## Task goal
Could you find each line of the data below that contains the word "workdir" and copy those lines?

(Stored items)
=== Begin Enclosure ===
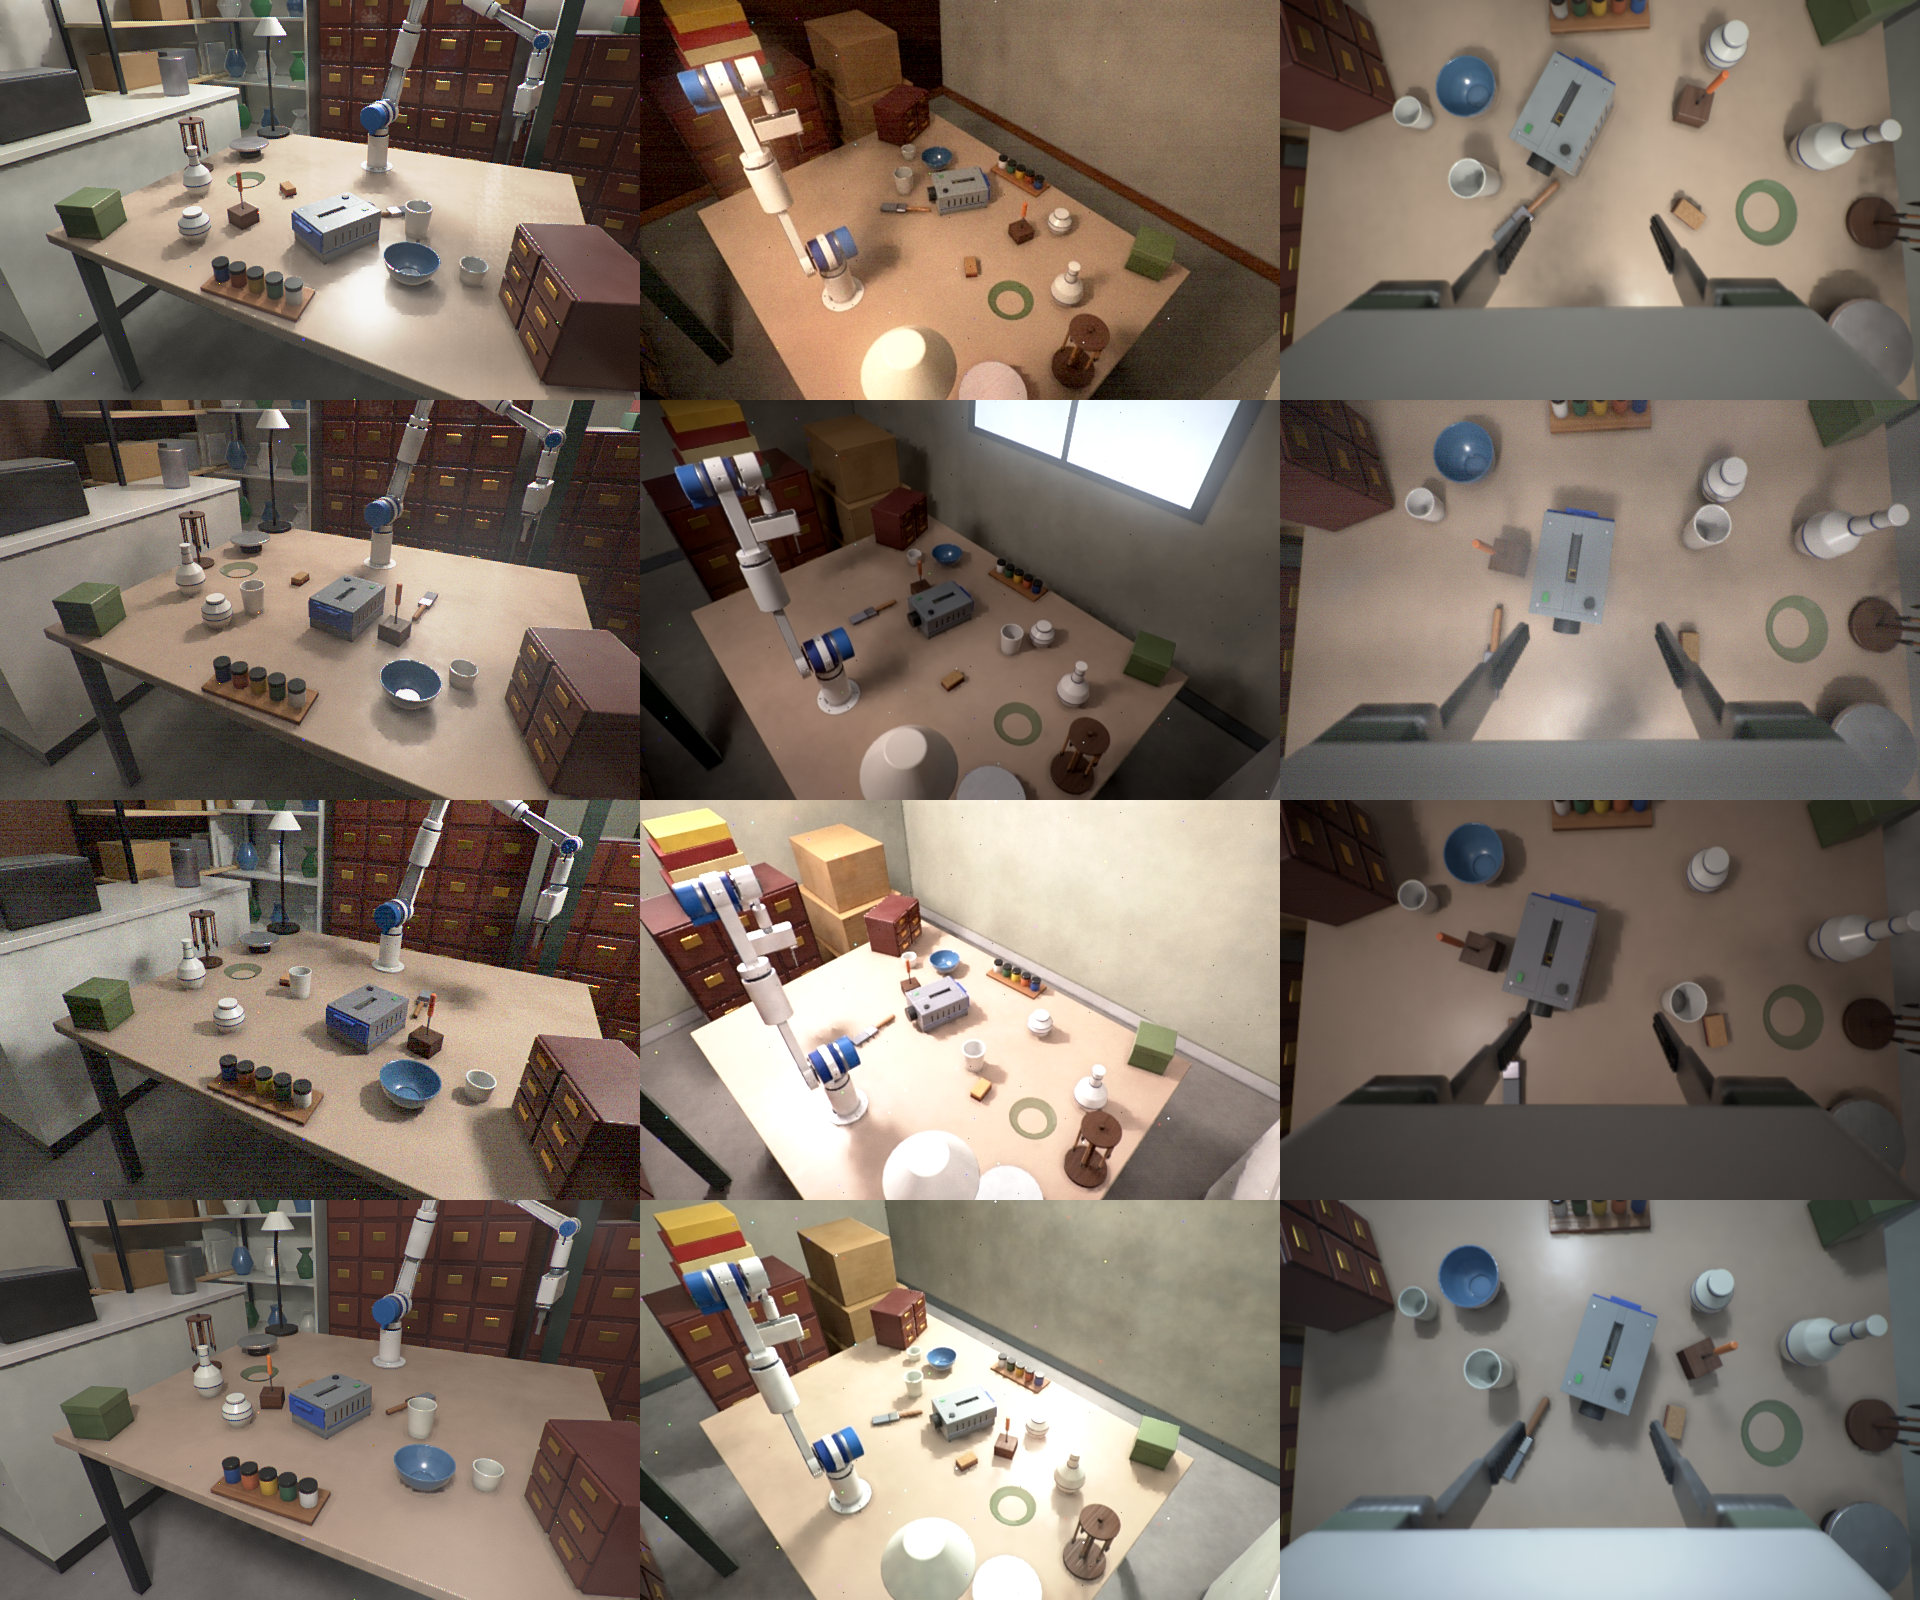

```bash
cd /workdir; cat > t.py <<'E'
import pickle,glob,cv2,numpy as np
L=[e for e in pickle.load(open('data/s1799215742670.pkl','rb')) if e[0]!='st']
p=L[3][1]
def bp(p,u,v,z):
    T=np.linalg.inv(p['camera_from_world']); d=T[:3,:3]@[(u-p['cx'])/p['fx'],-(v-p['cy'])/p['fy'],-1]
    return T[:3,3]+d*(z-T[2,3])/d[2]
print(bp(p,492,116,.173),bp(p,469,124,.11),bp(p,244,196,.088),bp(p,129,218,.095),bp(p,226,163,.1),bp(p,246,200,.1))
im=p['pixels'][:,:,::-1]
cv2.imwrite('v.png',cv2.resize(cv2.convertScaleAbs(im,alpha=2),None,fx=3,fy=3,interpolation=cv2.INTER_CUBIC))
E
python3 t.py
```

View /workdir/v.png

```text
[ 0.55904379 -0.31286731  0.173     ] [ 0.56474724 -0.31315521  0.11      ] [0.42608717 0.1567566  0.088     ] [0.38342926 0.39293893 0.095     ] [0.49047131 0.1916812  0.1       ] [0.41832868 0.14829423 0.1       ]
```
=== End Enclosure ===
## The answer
cd /workdir; cat > t.py <<'E'
View /workdir/v.png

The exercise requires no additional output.